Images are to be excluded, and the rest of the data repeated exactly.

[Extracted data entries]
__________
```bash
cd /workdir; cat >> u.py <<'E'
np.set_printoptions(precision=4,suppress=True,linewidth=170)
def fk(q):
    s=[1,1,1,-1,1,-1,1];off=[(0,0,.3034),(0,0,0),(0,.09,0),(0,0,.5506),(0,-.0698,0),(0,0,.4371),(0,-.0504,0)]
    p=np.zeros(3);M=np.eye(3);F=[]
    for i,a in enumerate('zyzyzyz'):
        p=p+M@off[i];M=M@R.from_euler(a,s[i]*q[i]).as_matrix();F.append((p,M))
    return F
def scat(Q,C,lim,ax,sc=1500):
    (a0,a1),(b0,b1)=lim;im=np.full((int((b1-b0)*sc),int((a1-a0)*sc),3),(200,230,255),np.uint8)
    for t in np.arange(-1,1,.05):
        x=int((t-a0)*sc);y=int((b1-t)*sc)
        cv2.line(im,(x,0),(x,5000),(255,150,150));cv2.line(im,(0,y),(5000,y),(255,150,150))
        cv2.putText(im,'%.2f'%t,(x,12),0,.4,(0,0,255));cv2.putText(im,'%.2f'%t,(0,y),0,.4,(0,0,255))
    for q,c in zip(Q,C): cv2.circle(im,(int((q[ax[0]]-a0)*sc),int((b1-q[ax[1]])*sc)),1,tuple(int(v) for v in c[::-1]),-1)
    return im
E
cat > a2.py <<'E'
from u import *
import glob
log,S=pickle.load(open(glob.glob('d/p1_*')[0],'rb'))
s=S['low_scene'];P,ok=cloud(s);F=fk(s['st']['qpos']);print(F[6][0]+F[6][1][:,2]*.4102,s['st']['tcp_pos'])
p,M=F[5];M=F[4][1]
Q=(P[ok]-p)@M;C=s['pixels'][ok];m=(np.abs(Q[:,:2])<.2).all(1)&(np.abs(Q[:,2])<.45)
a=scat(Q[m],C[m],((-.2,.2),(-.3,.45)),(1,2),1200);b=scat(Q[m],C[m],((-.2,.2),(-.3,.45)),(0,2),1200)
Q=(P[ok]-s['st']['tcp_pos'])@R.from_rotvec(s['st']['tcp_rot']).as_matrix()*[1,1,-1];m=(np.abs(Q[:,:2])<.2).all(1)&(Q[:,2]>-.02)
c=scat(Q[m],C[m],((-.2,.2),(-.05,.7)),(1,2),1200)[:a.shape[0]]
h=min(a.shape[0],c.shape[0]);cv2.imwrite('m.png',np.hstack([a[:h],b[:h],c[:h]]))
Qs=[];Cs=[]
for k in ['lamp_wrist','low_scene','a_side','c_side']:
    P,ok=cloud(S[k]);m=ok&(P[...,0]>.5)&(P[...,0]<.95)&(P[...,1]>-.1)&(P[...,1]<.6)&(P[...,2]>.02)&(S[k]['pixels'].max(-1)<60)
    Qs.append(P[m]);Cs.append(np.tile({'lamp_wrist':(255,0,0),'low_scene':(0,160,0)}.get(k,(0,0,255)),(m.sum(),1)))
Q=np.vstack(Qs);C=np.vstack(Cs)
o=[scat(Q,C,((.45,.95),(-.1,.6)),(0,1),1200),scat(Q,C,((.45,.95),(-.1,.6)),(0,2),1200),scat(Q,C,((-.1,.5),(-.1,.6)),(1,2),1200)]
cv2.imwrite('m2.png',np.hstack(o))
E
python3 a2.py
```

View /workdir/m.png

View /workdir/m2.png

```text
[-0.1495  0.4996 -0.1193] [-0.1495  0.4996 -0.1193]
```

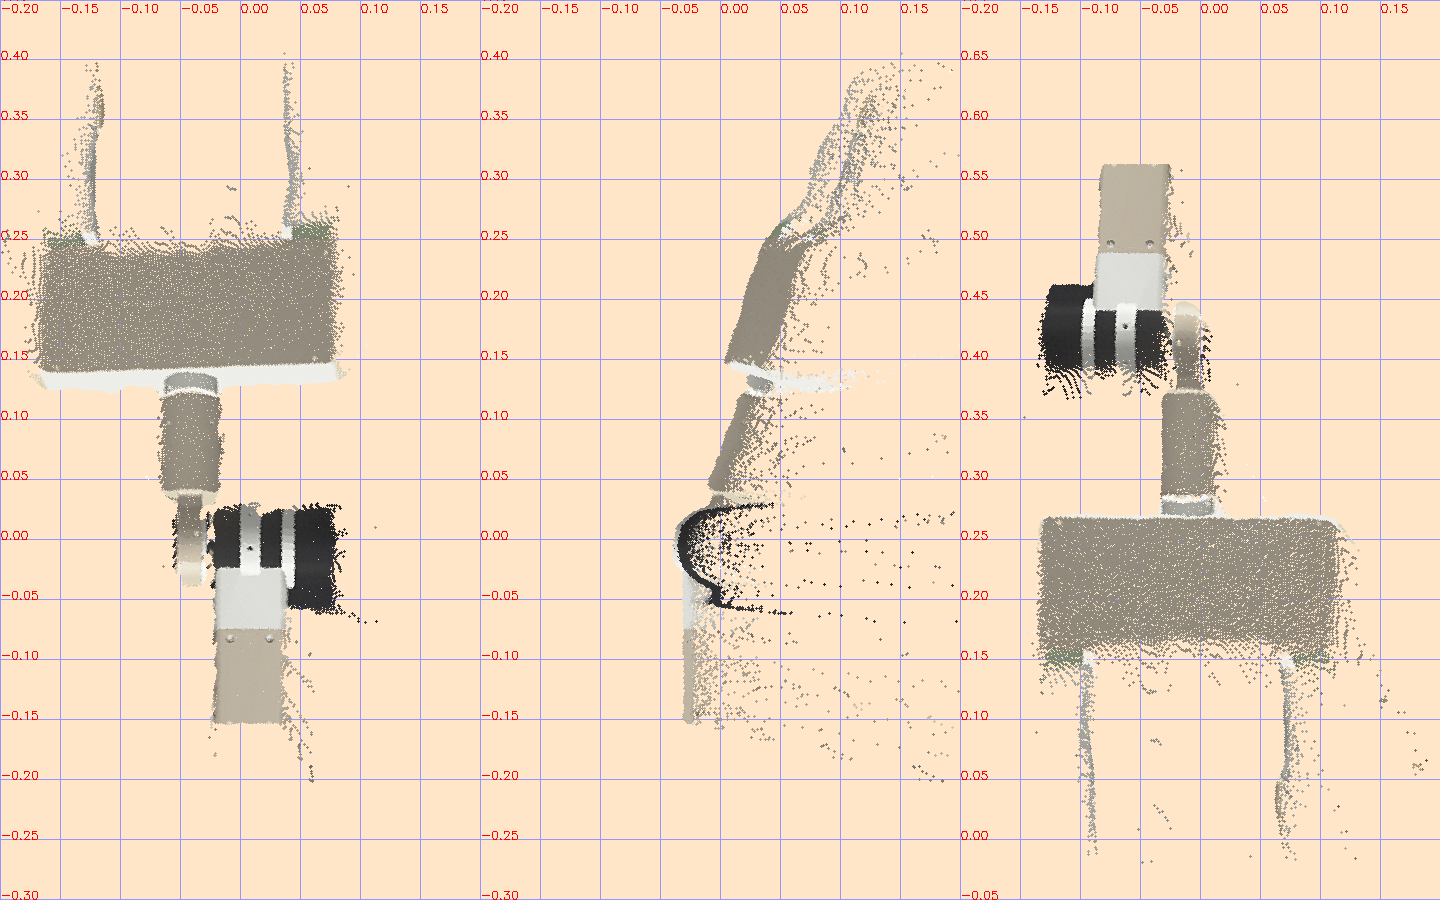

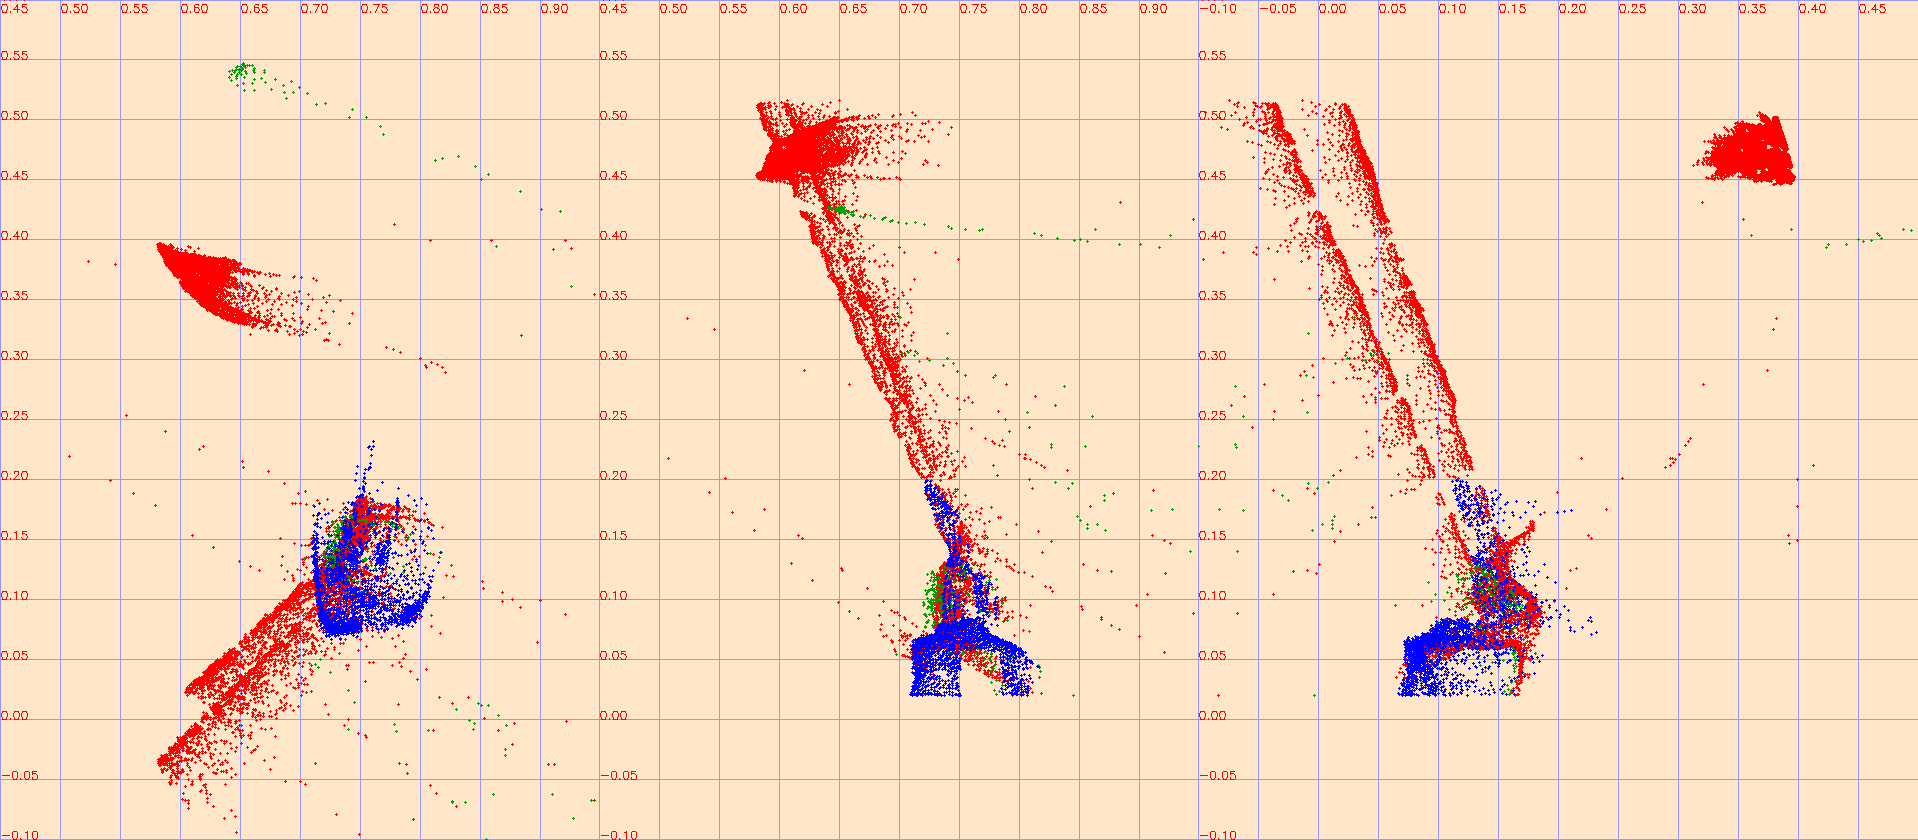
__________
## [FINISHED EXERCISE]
```bash
cd /workdir; cat >> u.py <<'E'
np.set_printoptions(precision=4,suppress=True,linewidth=170)
def fk(q):
    s=[1,1,1,-1,1,-1,1];off=[(0,0,.3034),(0,0,0),(0,.09,0),(0,0,.5506),(0,-.0698,0),(0,0,.4371),(0,-.0504,0)]
    p=np.zeros(3);M=np.eye(3);F=[]
    for i,a in enumerate('zyzyzyz'):
        p=p+M@off[i];M=M@R.from_euler(a,s[i]*q[i]).as_matrix();F.append((p,M))
    return F
def scat(Q,C,lim,ax,sc=1500):
    (a0,a1),(b0,b1)=lim;im=np.full((int((b1-b0)*sc),int((a1-a0)*sc),3),(200,230,255),np.uint8)
    for t in np.arange(-1,1,.05):
        x=int((t-a0)*sc);y=int((b1-t)*sc)
        cv2.line(im,(x,0),(x,5000),(255,150,150));cv2.line(im,(0,y),(5000,y),(255,150,150))
        cv2.putText(im,'%.2f'%t,(x,12),0,.4,(0,0,255));cv2.putText(im,'%.2f'%t,(0,y),0,.4,(0,0,255))
    for q,c in zip(Q,C): cv2.circle(im,(int((q[ax[0]]-a0)*sc),int((b1-q[ax[1]])*sc)),1,tuple(int(v) for v in c[::-1]),-1)
    return im
E
cat > a2.py <<'E'
from u import *
import glob
log,S=pickle.load(open(glob.glob('d/p1_*')[0],'rb'))
s=S['low_scene'];P,ok=cloud(s);F=fk(s['st']['qpos']);print(F[6][0]+F[6][1][:,2]*.4102,s['st']['tcp_pos'])
p,M=F[5];M=F[4][1]
Q=(P[ok]-p)@M;C=s['pixels'][ok];m=(np.abs(Q[:,:2])<.2).all(1)&(np.abs(Q[:,2])<.45)
a=scat(Q[m],C[m],((-.2,.2),(-.3,.45)),(1,2),1200);b=scat(Q[m],C[m],((-.2,.2),(-.3,.45)),(0,2),1200)
Q=(P[ok]-s['st']['tcp_pos'])@R.from_rotvec(s['st']['tcp_rot']).as_matrix()*[1,1,-1];m=(np.abs(Q[:,:2])<.2).all(1)&(Q[:,2]>-.02)
c=scat(Q[m],C[m],((-.2,.2),(-.05,.7)),(1,2),1200)[:a.shape[0]]
h=min(a.shape[0],c.shape[0]);cv2.imwrite('m.png',np.hstack([a[:h],b[:h],c[:h]]))
Qs=[];Cs=[]
for k in ['lamp_wrist','low_scene','a_side','c_side']:
    P,ok=cloud(S[k]);m=ok&(P[...,0]>.5)&(P[...,0]<.95)&(P[...,1]>-.1)&(P[...,1]<.6)&(P[...,2]>.02)&(S[k]['pixels'].max(-1)<60)
    Qs.append(P[m]);Cs.append(np.tile({'lamp_wrist':(255,0,0),'low_scene':(0,160,0)}.get(k,(0,0,255)),(m.sum(),1)))
Q=np.vstack(Qs);C=np.vstack(Cs)
o=[scat(Q,C,((.45,.95),(-.1,.6)),(0,1),1200),scat(Q,C,((.45,.95),(-.1,.6)),(0,2),1200),scat(Q,C,((-.1,.5),(-.1,.6)),(1,2),1200)]
cv2.imwrite('m2.png',np.hstack(o))
E
python3 a2.py
```

View /workdir/m.png

View /workdir/m2.png

```text
[-0.1495  0.4996 -0.1193] [-0.1495  0.4996 -0.1193]
```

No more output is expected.